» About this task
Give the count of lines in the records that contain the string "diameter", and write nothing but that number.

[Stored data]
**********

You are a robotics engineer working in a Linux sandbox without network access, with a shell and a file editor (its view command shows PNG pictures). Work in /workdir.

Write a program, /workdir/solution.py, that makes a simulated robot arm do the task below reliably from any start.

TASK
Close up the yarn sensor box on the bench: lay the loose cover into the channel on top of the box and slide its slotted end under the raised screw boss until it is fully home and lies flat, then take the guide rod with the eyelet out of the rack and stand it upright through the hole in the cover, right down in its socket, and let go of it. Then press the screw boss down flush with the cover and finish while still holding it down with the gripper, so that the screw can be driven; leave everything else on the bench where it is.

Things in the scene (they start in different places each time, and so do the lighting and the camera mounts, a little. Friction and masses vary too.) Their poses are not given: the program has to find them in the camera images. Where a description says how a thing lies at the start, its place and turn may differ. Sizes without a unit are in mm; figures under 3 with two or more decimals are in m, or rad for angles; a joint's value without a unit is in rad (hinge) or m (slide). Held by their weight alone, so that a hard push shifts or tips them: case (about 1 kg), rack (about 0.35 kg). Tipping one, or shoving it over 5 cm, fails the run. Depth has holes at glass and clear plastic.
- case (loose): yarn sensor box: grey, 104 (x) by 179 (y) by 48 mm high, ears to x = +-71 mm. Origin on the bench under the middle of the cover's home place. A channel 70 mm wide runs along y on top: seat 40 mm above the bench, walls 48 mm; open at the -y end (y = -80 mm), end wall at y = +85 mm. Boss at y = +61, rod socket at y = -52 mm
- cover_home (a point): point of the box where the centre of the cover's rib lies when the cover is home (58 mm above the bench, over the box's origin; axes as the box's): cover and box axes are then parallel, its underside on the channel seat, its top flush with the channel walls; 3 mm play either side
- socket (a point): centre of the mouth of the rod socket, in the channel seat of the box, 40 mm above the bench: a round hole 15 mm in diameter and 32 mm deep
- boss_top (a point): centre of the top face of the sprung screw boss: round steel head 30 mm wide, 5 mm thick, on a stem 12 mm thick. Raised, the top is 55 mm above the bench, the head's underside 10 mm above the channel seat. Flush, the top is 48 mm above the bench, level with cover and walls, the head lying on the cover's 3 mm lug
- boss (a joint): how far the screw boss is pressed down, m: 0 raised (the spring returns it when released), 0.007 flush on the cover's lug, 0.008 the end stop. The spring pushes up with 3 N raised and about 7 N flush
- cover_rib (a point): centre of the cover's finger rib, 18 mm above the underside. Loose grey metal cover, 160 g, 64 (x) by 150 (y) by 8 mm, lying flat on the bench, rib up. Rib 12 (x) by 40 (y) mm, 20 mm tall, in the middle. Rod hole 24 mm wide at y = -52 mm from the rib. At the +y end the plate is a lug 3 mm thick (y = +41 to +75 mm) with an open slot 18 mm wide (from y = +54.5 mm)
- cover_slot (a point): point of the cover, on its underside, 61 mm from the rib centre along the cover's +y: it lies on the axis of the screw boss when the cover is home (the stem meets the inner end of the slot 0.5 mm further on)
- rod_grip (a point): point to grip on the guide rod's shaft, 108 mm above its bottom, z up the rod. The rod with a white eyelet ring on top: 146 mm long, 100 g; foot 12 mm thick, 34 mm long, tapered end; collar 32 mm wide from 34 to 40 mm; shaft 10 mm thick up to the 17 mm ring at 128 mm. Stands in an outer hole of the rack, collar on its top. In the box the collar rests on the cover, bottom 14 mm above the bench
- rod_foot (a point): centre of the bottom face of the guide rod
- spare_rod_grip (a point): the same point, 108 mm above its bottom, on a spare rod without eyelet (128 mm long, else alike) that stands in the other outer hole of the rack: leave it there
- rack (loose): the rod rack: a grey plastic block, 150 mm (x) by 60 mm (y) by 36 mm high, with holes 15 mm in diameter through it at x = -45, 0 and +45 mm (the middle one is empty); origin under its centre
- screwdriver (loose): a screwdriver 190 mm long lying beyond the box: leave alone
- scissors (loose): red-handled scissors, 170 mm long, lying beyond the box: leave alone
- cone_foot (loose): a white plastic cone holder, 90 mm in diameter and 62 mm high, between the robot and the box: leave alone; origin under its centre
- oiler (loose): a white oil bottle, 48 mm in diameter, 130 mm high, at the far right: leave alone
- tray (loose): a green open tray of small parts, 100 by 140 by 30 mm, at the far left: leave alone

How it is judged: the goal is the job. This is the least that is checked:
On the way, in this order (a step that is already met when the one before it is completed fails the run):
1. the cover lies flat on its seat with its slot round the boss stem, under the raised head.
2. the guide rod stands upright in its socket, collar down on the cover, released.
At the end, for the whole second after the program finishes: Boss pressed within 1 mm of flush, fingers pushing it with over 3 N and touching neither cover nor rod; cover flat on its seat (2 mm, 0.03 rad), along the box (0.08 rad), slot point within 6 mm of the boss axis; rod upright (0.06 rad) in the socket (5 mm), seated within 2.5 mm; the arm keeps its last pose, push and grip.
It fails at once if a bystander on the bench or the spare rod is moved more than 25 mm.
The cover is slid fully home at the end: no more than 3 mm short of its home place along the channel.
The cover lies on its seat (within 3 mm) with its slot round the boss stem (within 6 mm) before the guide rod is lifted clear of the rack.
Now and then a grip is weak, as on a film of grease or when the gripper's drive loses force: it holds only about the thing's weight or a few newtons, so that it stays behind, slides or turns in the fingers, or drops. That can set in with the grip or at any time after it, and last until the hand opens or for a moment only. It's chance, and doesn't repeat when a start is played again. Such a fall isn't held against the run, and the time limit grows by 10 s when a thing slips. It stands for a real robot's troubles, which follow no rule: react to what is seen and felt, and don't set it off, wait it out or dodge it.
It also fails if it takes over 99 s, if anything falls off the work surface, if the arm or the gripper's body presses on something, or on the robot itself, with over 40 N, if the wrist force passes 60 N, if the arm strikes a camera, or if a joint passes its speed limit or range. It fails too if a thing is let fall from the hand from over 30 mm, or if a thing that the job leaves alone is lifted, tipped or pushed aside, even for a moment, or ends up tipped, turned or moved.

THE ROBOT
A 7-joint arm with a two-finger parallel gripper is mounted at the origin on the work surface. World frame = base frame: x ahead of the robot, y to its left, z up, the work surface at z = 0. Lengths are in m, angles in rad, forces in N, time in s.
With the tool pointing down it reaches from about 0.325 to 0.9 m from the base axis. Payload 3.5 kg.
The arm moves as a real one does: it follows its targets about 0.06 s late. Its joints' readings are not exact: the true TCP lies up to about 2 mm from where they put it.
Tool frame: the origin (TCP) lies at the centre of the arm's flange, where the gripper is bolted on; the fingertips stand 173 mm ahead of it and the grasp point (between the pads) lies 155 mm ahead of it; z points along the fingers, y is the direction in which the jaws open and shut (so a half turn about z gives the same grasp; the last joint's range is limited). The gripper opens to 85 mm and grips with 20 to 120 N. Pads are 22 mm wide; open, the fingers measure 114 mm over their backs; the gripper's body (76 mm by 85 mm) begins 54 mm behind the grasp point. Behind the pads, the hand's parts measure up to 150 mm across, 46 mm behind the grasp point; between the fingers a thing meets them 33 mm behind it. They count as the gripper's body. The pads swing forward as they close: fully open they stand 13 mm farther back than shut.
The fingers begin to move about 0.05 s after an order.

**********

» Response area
4